Me callé los números pero me fijaba y contaba con la mano en el bolsillo, uno es el pulgar, tres el dedo corazón, cinco el meñique, igual que los niños la disfrazan de ábaco: cerró la tienda de complementos y el locutorio y el gimnasio, o no, o estos no, porque también cerraron el martes, y el jueves, y mañana lunes, y todos los días en el futuro y en el pasado desde que la crisis se les derramó.

Lo pensaba, no sé por qué, caminando por Sagunto y por Ollerías y por Tejares y fijándome en los comercios que no bajaban la persiana y en los que sí, uno, dos, etcétera. Pensé que los locales vecinos cerraron por solidaridad con aquellos con los que compartieron horario y saludos, y que se marcharon a casa y cierran cada día, y me pareció mentira, por supuesto,, pero a la vez me pareció bonito, y no estamos como para desechar esa sensación.

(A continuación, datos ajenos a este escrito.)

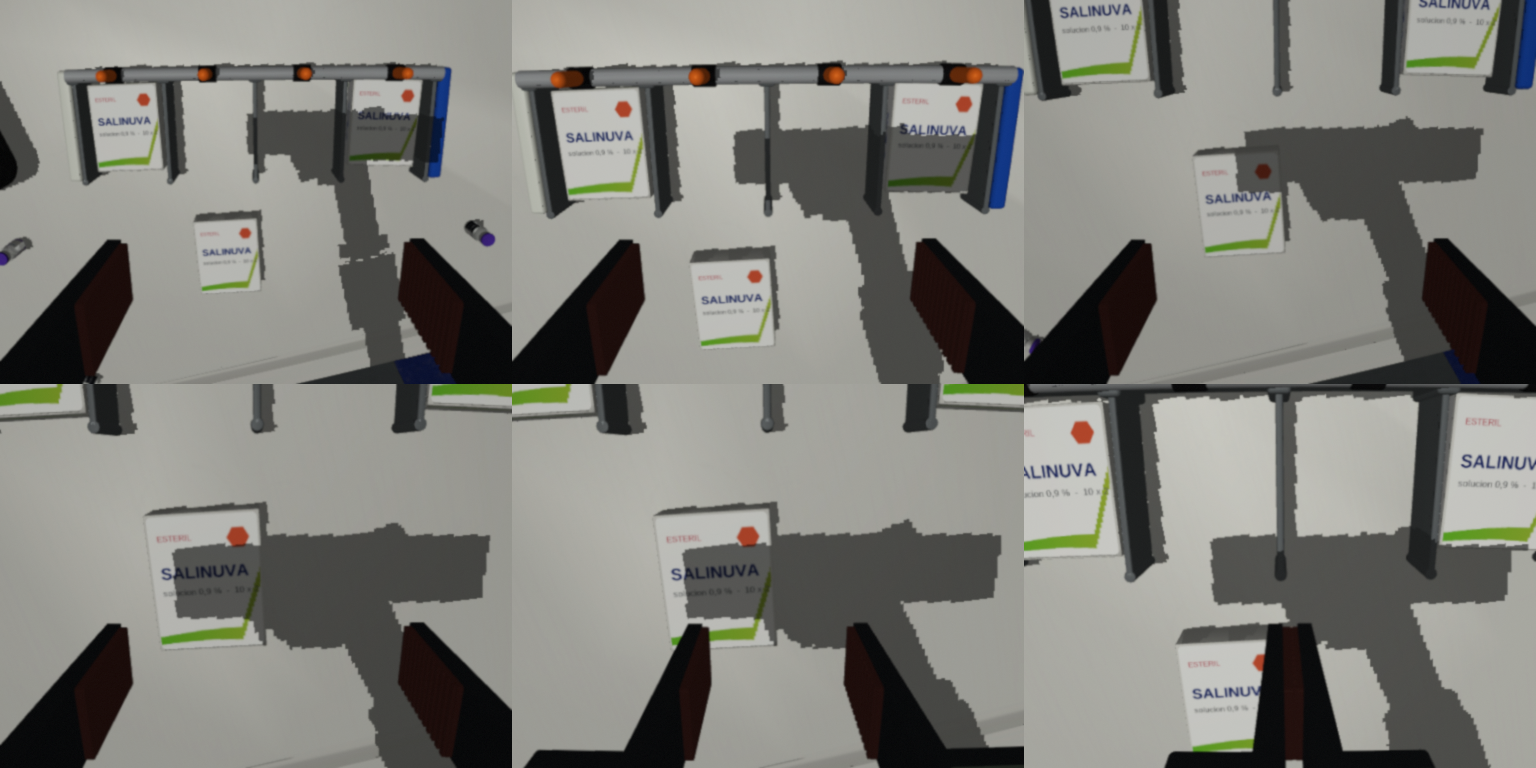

Pensaba no en los números, sino en los gestos. En los pequeños empresarios a los que se prometió alfombra roja y que solo reconocen ese color en las cifras de la cuenta bancaria, y que sin embargo el miércoles decidieron cerrar su negocio y protestar, aunque perdieran dinero y algún cliente en desacuerdo con la huelga. En los trabajadores que asumieron riesgos, y dieron el paso casi al grito de «por mí y por todos mis compañeros»: esto lo aprendes en el colegio y en los años sucesivos se te borra. Pensé en la castañera que separa las buenas piezas de las malas, y elige la honestidad frente al mayor beneficio, y con esa decisión convierte su puesto en el mejor de los lugares, que está en mi barrio y tiene cola siempre. Pensaba en las ciencias humanas, supongo, más en el adjetivo que en el sustantivo: en las decisiones que uno toma por sí mismo, claro, pero sobre todo por los demás, y que mejoran el mundo.

Las ciencias humanas, ¿no? Inexactas y mágicas. Qué cosa.